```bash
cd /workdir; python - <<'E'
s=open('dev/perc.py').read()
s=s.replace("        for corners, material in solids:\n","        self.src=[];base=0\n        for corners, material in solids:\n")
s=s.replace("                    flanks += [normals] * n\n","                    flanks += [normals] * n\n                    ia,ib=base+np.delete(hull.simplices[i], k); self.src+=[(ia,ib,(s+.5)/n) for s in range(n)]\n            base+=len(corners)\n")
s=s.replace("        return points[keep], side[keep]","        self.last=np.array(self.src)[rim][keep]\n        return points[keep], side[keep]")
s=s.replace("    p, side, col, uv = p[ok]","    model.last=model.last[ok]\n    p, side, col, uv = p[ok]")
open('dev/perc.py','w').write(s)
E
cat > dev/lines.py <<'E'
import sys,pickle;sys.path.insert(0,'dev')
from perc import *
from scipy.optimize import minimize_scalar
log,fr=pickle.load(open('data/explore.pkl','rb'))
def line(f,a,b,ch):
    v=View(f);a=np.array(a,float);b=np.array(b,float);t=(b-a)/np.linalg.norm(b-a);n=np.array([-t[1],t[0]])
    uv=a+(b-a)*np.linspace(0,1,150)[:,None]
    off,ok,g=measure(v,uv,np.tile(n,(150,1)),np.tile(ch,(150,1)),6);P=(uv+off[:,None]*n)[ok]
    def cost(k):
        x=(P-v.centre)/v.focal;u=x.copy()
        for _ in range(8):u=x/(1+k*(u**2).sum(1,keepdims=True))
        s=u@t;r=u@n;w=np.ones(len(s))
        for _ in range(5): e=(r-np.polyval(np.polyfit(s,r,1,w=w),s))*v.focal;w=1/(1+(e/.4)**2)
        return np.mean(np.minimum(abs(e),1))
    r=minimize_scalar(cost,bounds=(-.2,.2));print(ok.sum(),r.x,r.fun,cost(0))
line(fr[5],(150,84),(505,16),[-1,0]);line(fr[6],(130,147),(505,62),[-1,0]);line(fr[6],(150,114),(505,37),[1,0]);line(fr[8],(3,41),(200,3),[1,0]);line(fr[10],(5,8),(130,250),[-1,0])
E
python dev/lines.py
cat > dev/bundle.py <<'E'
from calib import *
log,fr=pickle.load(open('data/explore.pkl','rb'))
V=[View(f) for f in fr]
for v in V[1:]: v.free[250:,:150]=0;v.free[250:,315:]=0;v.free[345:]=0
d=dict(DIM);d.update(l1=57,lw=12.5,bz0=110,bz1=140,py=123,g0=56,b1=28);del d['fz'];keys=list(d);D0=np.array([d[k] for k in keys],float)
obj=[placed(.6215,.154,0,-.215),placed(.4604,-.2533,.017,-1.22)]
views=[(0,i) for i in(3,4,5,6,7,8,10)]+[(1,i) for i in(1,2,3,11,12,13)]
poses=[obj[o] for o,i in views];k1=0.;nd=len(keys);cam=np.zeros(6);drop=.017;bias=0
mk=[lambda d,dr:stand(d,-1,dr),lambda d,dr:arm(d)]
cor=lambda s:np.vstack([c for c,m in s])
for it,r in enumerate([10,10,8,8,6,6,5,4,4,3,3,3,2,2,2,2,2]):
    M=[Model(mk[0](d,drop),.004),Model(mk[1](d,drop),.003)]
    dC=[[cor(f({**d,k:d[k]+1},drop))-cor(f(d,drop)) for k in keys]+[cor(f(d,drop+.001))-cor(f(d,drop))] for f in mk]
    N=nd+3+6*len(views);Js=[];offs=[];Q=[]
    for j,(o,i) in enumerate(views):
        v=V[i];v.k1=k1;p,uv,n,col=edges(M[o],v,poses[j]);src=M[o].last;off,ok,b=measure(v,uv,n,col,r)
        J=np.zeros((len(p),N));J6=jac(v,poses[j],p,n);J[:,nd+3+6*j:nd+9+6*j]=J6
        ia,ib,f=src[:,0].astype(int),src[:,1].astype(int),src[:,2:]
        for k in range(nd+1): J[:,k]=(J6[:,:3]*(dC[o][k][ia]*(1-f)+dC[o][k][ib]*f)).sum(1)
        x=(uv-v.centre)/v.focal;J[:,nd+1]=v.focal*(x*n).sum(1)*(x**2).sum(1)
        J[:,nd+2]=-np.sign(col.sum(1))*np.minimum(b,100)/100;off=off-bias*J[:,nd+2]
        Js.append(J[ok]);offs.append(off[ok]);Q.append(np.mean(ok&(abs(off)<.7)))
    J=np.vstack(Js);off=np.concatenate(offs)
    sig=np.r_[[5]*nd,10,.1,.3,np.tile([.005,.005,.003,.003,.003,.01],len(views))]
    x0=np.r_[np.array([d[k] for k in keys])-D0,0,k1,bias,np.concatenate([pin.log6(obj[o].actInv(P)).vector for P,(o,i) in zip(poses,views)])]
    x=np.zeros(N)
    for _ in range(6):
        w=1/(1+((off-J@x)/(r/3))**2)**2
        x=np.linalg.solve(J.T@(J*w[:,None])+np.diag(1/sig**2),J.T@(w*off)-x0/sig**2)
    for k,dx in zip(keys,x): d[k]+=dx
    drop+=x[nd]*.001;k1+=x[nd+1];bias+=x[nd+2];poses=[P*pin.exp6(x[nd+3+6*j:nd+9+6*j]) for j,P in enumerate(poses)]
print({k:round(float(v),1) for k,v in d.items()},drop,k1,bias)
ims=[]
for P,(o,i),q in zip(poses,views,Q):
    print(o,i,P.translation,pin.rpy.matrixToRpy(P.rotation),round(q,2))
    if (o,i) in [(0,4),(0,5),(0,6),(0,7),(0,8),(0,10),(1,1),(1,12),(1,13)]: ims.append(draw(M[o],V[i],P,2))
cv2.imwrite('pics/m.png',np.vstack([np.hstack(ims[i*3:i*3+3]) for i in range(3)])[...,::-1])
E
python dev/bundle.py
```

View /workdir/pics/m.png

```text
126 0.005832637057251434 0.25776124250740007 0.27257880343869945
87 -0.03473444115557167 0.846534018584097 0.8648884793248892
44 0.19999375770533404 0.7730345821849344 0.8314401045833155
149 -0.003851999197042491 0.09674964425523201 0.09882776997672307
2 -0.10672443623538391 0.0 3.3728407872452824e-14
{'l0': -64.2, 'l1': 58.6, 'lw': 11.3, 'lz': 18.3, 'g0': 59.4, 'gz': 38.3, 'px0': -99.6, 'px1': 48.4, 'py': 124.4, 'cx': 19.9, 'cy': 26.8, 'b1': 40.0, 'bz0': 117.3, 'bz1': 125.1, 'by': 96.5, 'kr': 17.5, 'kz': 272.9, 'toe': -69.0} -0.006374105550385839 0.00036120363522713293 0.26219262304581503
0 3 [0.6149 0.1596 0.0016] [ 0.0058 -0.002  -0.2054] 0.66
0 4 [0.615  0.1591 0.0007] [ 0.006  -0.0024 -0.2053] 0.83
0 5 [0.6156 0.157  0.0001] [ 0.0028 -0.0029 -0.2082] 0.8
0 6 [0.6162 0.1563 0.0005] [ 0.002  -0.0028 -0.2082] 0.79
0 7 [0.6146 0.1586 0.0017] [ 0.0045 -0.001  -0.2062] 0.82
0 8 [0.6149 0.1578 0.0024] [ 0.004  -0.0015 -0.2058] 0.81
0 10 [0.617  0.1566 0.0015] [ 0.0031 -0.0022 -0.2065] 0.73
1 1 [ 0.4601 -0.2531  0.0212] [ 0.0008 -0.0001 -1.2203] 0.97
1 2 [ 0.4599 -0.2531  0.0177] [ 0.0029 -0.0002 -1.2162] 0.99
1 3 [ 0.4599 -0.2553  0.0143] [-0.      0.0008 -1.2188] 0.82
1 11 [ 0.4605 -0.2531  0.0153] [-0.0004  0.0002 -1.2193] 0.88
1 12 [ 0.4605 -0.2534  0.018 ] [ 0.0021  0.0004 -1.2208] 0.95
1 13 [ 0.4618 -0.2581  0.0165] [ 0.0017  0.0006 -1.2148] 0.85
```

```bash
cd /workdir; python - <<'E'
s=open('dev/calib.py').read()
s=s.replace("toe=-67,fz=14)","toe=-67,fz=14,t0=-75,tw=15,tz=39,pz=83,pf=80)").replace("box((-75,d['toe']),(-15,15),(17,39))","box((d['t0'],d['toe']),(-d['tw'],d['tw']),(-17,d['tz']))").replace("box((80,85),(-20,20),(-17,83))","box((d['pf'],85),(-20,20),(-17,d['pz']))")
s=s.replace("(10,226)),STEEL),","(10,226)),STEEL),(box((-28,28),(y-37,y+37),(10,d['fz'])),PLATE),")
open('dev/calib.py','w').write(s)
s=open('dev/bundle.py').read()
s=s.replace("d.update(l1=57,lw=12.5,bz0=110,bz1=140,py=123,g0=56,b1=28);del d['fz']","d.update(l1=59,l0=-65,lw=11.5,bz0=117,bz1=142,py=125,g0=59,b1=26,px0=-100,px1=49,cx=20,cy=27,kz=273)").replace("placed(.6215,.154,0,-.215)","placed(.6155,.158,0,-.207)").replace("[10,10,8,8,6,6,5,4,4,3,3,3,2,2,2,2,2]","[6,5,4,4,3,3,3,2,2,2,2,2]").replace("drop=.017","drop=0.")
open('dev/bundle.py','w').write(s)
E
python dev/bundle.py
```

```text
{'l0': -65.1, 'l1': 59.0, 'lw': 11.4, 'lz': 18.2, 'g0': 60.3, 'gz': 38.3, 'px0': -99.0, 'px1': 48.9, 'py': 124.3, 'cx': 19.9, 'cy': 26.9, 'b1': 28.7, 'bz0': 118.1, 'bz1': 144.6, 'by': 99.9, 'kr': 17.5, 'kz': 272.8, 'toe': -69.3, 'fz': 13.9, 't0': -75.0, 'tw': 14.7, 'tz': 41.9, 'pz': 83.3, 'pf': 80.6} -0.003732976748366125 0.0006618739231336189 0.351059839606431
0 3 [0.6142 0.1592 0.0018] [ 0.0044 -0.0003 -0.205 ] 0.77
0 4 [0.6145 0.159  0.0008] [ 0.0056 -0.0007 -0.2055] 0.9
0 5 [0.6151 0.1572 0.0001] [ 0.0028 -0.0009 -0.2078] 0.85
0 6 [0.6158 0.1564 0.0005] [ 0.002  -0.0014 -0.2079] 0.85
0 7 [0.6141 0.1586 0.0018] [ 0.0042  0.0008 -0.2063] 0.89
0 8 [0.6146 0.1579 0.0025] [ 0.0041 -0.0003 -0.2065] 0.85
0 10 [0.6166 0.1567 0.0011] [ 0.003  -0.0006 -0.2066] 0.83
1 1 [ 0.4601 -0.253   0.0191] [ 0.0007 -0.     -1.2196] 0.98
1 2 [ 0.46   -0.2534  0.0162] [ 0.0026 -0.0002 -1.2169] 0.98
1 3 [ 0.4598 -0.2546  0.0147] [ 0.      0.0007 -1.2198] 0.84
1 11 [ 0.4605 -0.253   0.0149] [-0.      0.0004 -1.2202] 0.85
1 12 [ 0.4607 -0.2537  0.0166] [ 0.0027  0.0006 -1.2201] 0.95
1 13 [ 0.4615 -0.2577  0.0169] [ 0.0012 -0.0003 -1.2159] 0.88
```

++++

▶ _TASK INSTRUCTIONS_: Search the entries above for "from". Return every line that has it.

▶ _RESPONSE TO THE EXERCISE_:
from perc import *
from scipy.optimize import minimize_scalar
from calib import *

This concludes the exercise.